Bake it in, don’t bolt it on

Spending more time at home has made us realise how full are cupboards are and — as we fill our recycling bins to bursting every week with Amazon cardboard — how endless our consumption is. Less, not more will continue to be an essential theme, an approach made famous by Patagonia. And direct-to-consumer brands have the opportunity to simplify our lives, helping us focus on what we need. Take cleaning products, which seem to grow in number under our sinks, increasing the chemicals and plastic we dump out into the ocean. Method made the first breakthrough some years back with a paired back, eco-friendly product that ‘looks good, does better’ (subsequently acquired by Ecover, then SC Johnson). Homethings now offers a subscription-based service, using just three re-fillable products. The business model itself is the message. Expanding your range and commanding more shelf space is how a traditional consumer-product competes. But new recurring revenue models can underline our desire for less choice, giving us more reassurance in what we’ve chosen instead.

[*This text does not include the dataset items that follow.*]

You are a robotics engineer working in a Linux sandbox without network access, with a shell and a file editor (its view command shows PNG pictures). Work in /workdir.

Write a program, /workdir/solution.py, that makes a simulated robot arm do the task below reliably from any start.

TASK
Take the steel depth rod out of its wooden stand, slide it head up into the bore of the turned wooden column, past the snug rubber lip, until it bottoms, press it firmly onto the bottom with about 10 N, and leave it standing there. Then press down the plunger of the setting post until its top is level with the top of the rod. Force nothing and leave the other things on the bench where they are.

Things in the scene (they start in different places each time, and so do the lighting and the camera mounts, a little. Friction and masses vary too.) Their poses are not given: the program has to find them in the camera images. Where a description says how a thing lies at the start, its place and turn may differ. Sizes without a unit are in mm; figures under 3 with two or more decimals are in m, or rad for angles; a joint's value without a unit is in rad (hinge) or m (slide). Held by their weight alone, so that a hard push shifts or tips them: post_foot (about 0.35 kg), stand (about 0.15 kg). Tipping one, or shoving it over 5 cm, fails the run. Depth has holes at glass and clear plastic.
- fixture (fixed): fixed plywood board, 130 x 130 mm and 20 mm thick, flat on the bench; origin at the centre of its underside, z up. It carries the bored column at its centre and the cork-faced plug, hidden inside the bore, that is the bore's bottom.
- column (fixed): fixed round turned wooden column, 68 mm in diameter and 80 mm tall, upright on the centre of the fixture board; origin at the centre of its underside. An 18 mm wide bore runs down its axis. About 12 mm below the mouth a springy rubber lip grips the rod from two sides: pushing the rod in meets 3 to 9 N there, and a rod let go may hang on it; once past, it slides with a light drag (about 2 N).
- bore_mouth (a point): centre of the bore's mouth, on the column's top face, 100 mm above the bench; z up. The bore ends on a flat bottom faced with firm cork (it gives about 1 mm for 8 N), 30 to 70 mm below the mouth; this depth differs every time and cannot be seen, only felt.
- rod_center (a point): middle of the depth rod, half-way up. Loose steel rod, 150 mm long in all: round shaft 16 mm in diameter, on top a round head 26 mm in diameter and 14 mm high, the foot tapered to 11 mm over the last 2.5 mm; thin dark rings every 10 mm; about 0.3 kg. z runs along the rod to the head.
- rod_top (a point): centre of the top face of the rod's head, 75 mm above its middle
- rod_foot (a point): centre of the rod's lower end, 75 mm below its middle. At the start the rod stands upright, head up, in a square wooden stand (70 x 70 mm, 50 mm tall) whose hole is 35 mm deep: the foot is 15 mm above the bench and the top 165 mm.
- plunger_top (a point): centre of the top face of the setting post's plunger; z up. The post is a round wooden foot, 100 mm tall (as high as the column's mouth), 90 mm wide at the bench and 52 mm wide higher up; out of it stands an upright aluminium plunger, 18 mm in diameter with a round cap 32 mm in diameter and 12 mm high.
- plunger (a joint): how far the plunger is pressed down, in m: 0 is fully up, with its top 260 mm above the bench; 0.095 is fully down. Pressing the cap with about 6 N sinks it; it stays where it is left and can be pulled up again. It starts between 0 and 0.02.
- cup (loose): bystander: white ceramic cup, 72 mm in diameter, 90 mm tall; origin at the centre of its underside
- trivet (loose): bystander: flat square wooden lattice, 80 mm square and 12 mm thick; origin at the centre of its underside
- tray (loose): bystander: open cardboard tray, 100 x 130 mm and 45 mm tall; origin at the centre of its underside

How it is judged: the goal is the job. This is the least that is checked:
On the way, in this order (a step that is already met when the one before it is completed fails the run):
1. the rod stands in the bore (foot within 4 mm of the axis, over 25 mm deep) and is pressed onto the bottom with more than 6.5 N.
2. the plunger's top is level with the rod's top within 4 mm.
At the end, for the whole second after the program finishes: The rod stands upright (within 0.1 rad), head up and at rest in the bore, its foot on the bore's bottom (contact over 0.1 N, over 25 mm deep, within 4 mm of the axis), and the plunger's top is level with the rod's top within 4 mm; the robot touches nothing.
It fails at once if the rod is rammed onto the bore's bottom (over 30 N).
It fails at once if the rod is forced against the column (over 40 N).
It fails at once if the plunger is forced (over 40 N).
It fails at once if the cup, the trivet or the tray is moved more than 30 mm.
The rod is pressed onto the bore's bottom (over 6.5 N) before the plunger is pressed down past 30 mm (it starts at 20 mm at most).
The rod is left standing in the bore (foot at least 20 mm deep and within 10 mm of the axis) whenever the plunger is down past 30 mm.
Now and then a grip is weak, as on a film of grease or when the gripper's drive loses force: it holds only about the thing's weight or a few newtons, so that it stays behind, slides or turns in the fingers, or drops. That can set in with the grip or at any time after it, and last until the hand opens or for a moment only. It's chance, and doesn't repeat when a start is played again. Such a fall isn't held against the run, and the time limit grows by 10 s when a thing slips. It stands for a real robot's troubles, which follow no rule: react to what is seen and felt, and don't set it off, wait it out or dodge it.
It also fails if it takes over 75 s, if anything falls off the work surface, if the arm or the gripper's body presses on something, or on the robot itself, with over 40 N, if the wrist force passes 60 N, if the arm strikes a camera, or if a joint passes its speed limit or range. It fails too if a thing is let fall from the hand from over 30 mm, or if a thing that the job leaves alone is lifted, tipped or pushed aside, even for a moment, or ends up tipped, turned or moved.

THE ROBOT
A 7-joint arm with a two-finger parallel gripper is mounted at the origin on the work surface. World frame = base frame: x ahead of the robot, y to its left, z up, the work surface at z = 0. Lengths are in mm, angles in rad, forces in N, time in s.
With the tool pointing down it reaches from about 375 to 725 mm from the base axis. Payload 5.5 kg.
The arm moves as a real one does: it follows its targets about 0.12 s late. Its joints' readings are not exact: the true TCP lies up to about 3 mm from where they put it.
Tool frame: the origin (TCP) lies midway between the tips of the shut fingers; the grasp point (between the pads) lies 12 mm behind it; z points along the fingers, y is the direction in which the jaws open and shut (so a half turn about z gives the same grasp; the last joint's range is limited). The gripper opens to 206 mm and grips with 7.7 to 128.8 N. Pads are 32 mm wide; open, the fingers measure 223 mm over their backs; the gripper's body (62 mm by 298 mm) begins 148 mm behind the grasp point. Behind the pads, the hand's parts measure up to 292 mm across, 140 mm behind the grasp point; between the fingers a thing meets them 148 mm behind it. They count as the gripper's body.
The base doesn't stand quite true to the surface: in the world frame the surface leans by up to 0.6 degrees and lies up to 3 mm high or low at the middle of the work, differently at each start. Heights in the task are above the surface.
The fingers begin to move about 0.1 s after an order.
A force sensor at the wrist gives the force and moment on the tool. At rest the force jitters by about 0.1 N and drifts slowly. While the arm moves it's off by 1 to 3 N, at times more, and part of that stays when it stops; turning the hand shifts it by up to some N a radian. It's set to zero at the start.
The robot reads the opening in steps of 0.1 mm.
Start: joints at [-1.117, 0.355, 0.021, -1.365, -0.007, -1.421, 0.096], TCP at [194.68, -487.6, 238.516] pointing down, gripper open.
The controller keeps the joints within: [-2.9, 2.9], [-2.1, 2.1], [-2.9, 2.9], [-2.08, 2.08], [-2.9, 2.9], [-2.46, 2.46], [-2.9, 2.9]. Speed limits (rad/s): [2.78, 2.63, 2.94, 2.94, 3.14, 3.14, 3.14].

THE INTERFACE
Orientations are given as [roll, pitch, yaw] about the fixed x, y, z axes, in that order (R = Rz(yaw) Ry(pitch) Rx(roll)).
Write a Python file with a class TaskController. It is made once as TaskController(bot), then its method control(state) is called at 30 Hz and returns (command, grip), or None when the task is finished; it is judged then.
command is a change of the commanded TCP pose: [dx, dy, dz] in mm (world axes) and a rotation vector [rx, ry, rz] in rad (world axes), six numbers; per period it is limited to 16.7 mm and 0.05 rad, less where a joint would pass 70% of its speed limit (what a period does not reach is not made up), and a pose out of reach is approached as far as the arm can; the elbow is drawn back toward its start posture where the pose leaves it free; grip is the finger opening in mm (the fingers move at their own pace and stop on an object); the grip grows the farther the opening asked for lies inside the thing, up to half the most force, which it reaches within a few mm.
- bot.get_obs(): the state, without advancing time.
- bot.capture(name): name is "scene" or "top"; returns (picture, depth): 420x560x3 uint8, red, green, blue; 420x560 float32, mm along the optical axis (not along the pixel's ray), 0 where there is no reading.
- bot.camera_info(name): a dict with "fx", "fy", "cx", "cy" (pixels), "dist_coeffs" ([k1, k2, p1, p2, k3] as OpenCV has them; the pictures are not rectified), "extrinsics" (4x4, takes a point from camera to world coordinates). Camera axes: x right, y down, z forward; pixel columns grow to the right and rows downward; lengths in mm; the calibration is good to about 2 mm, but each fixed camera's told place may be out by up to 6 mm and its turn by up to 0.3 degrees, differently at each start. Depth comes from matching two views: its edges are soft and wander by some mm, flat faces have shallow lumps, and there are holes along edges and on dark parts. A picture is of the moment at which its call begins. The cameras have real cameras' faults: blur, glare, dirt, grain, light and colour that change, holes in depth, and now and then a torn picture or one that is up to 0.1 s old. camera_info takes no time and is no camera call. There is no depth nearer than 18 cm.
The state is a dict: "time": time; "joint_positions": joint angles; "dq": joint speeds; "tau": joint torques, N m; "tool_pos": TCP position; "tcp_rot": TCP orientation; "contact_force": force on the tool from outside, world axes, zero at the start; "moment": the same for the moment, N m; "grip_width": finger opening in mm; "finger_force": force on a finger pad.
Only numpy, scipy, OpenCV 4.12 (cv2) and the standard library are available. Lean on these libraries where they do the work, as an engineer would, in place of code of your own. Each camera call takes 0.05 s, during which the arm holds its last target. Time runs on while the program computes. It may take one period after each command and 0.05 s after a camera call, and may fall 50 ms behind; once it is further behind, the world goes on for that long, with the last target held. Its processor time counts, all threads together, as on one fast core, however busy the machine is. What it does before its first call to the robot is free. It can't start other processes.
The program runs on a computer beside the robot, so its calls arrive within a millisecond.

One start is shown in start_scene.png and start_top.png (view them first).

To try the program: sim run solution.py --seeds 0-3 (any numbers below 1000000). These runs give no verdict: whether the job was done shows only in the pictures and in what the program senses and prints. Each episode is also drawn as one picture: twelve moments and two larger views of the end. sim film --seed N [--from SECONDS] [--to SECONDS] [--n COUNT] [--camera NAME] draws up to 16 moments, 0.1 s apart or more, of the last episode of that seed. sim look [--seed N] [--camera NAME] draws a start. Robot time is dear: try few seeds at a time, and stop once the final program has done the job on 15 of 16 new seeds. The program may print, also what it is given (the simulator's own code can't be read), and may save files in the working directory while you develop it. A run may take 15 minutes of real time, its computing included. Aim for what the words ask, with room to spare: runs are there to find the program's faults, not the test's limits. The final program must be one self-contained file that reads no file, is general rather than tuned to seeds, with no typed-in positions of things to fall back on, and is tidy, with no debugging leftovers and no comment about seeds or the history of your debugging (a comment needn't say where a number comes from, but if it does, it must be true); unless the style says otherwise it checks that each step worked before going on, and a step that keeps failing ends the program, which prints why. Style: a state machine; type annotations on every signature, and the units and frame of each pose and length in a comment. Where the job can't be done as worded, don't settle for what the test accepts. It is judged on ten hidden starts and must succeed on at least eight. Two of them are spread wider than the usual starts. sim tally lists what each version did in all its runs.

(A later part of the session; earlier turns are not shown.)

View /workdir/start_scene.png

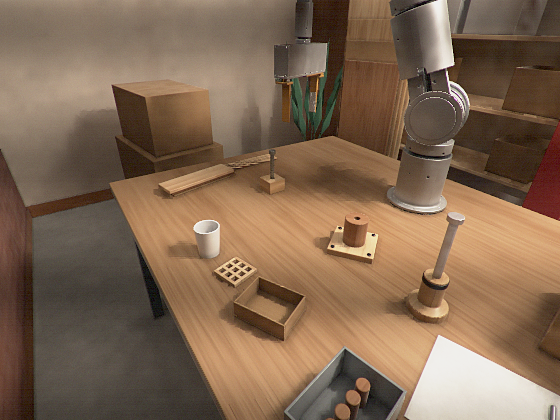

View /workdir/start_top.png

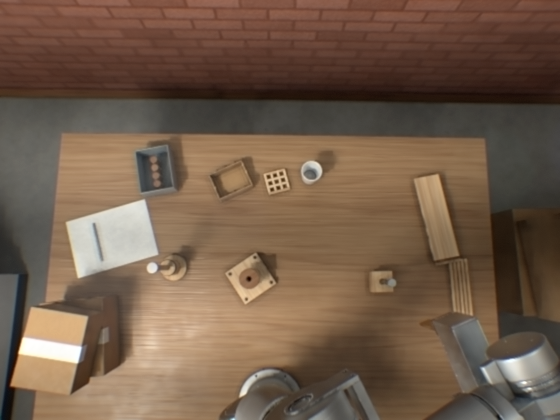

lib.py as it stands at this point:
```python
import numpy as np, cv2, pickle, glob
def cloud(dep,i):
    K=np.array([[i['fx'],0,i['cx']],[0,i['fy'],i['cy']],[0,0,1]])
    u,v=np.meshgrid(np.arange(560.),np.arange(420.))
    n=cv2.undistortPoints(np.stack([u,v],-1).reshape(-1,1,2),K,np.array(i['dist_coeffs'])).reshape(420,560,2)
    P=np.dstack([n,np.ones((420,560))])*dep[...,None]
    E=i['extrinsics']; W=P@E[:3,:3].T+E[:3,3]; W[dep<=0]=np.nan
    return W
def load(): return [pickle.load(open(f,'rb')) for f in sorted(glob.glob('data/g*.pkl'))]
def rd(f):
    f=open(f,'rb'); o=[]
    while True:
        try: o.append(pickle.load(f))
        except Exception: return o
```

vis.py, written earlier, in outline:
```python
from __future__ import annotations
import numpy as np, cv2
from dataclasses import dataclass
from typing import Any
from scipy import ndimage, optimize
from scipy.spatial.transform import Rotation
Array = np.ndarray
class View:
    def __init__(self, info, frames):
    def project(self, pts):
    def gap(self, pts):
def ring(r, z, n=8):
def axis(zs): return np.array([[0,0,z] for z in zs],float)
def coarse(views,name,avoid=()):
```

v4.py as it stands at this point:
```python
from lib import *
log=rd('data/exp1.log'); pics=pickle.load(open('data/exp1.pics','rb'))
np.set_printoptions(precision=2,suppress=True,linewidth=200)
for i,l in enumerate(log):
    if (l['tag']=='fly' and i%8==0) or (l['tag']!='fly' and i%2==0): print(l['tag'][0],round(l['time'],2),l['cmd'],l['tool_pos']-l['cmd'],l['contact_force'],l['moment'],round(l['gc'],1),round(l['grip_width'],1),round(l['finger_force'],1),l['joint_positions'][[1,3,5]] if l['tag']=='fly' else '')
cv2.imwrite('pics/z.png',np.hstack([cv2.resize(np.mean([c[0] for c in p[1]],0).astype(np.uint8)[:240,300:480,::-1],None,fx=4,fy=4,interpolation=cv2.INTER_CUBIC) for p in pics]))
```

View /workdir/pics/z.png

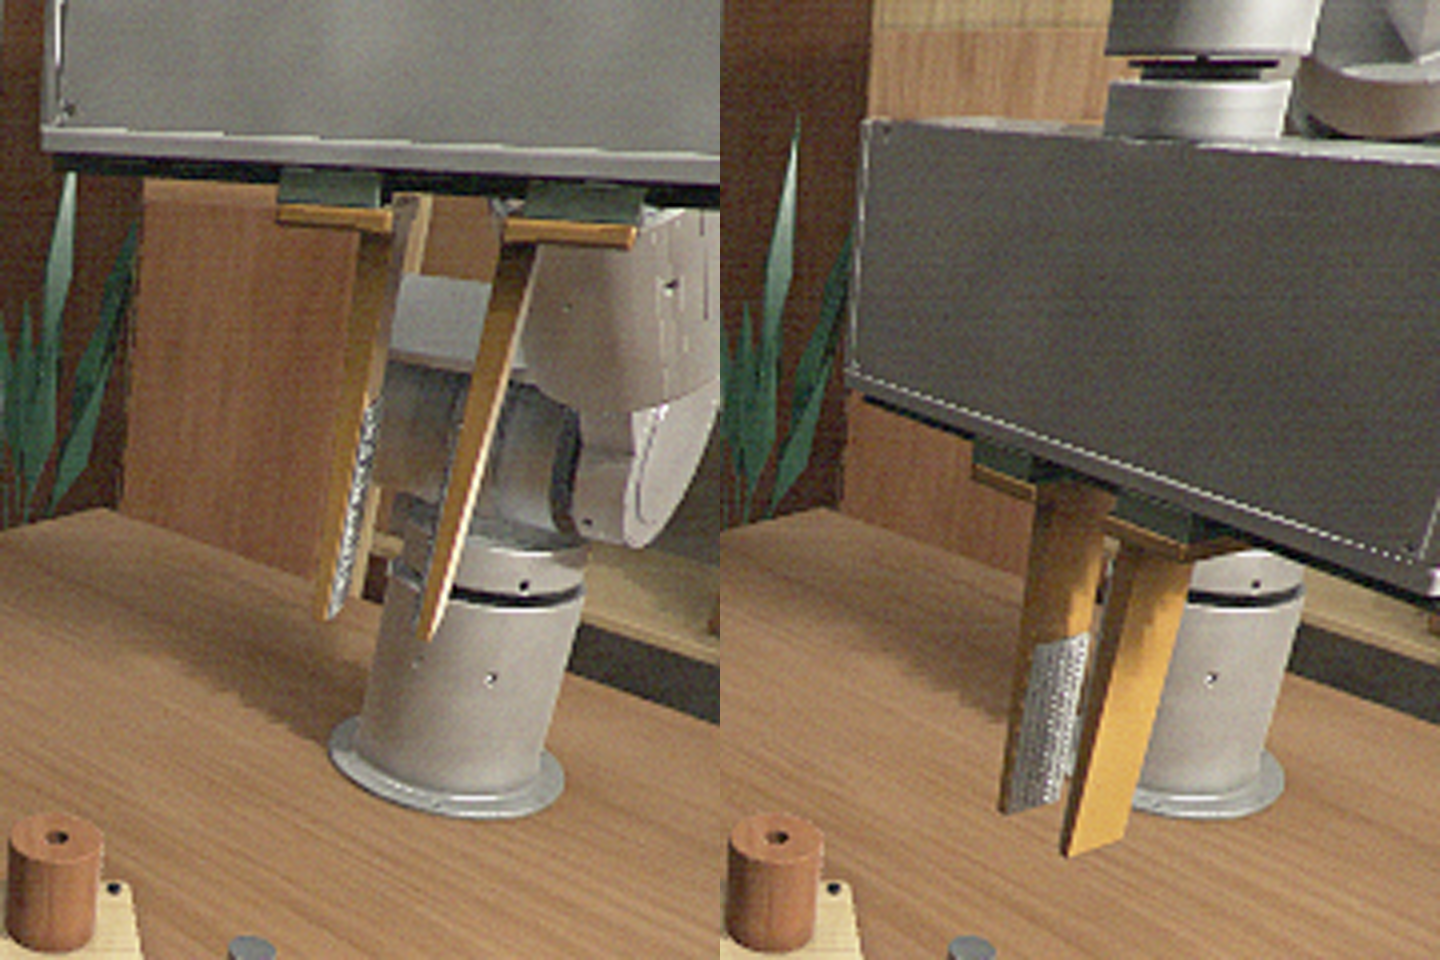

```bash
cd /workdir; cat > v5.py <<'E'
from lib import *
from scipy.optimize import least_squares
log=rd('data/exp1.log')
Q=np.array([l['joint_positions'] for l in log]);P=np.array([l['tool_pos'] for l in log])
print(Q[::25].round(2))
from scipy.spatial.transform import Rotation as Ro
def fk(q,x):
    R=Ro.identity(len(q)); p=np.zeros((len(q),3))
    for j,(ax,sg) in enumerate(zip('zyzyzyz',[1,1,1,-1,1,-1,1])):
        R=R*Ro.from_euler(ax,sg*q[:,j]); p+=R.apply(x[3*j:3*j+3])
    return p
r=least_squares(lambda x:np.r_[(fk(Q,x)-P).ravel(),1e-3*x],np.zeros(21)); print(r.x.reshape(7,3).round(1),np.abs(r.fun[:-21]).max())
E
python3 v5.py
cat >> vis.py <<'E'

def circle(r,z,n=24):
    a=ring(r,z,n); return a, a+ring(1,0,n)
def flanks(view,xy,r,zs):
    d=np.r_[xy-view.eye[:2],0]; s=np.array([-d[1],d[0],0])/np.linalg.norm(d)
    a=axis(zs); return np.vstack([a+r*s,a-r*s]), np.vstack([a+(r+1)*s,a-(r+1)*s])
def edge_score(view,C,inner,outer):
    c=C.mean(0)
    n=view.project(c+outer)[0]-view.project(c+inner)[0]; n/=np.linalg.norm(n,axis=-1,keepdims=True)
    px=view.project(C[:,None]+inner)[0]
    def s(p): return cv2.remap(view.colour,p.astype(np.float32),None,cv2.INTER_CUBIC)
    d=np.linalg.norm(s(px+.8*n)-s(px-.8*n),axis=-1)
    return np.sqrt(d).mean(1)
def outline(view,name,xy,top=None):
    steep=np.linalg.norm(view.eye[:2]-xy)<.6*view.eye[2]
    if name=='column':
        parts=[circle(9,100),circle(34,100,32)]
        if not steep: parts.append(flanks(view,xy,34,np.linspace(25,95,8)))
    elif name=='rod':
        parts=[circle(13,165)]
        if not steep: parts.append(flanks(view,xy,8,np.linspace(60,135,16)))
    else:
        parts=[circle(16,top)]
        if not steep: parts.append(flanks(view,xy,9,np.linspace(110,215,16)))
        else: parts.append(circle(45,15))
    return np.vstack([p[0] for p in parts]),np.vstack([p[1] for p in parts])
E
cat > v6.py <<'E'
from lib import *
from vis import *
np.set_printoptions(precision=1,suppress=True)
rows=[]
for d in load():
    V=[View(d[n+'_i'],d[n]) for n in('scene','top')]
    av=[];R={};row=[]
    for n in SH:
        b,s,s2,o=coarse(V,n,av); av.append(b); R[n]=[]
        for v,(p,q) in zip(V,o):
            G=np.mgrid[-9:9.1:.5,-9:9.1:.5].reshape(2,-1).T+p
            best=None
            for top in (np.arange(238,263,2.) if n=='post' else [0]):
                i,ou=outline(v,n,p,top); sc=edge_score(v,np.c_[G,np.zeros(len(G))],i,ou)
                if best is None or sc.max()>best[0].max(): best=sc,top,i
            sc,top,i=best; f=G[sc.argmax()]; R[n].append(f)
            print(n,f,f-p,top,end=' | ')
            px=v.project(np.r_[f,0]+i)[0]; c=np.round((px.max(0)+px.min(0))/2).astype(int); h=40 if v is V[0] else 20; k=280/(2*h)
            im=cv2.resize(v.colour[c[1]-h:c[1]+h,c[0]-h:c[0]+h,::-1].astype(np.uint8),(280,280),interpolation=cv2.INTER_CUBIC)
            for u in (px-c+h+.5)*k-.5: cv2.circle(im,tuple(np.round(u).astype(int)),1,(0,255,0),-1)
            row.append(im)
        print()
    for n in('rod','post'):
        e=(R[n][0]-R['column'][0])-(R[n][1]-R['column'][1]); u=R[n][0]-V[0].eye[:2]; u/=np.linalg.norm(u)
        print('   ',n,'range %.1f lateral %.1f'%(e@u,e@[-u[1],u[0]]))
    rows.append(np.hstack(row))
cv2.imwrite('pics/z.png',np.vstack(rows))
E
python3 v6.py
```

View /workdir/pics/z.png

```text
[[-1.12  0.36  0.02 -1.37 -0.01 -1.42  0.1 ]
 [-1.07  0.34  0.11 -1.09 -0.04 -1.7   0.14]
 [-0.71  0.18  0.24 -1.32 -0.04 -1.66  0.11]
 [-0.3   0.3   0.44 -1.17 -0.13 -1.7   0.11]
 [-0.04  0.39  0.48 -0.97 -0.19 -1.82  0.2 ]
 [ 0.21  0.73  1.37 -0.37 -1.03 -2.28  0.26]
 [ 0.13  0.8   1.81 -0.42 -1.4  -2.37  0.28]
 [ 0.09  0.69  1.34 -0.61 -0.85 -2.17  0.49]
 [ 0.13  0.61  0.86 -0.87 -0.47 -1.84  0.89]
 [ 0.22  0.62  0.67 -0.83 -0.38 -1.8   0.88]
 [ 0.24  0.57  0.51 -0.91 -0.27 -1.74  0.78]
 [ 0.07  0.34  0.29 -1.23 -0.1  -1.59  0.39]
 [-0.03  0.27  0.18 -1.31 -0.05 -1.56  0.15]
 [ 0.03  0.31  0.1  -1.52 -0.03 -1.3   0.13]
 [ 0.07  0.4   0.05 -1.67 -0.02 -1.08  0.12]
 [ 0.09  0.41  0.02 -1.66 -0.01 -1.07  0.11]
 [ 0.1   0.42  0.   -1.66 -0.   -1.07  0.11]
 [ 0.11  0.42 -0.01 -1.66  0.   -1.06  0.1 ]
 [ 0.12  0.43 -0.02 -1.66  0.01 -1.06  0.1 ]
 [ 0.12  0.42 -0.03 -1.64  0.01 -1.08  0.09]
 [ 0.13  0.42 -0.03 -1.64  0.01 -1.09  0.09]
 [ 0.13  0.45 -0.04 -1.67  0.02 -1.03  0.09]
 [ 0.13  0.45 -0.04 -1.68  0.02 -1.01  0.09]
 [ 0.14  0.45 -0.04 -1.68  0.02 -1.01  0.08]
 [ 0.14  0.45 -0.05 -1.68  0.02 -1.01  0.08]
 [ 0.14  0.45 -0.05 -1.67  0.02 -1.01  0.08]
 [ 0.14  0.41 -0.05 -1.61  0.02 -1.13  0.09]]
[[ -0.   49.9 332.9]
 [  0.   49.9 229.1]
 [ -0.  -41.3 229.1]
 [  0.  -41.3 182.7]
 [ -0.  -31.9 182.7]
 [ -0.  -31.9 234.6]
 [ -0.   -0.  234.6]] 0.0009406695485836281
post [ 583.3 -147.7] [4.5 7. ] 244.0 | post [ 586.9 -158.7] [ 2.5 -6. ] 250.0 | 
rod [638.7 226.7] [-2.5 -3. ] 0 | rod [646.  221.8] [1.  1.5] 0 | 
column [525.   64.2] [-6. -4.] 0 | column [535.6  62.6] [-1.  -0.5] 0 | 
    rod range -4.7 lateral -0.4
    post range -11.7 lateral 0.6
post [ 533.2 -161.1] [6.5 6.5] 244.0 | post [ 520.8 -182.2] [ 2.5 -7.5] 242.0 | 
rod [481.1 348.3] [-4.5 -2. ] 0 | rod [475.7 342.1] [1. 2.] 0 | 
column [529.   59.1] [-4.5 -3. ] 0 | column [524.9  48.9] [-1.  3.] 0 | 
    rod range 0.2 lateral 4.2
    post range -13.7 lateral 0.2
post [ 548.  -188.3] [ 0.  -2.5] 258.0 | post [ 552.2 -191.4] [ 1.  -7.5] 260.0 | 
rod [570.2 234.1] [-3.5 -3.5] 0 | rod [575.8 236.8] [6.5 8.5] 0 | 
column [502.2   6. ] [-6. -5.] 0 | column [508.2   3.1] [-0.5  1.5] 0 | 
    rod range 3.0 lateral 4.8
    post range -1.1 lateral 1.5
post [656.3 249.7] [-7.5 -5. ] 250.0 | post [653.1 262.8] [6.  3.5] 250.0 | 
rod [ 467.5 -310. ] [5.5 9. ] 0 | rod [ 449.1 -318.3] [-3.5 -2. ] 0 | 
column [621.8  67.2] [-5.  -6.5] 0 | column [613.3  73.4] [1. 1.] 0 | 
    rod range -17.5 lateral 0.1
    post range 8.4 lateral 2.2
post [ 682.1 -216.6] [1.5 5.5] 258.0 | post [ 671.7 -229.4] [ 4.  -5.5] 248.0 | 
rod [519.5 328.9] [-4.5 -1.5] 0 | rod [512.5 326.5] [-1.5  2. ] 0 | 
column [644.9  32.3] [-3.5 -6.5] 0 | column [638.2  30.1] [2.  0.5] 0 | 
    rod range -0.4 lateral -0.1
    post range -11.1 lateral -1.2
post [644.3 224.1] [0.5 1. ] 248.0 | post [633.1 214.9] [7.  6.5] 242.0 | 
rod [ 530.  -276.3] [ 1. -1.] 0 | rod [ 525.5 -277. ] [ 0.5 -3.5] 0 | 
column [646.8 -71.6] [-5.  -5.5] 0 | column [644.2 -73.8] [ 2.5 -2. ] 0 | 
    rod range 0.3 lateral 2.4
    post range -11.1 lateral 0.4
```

Homethings takes inspiration from Method’s use of colour, but with a ‘less is more’ business model (source:Instagram)

If we build it (for real), they will come.

Creative capital is a way of investing in what brands are building, not just the return. In this way, we have a chance to avoid the compromised ‘houseboats’ that Marc Andreesen describes. The highest growth brands are likely to behave more like B-Corporations, taking inspiration from a more nuanced and comprehensive range of stakeholder issues. And they will be interested in their customers forming communities of collaborators, activists even, by offering a model that encourages them to think, and not just buy. After all, investing is about the compound payback over many years. With the UN giving us just ten to avoid disaster, it’s time to get building.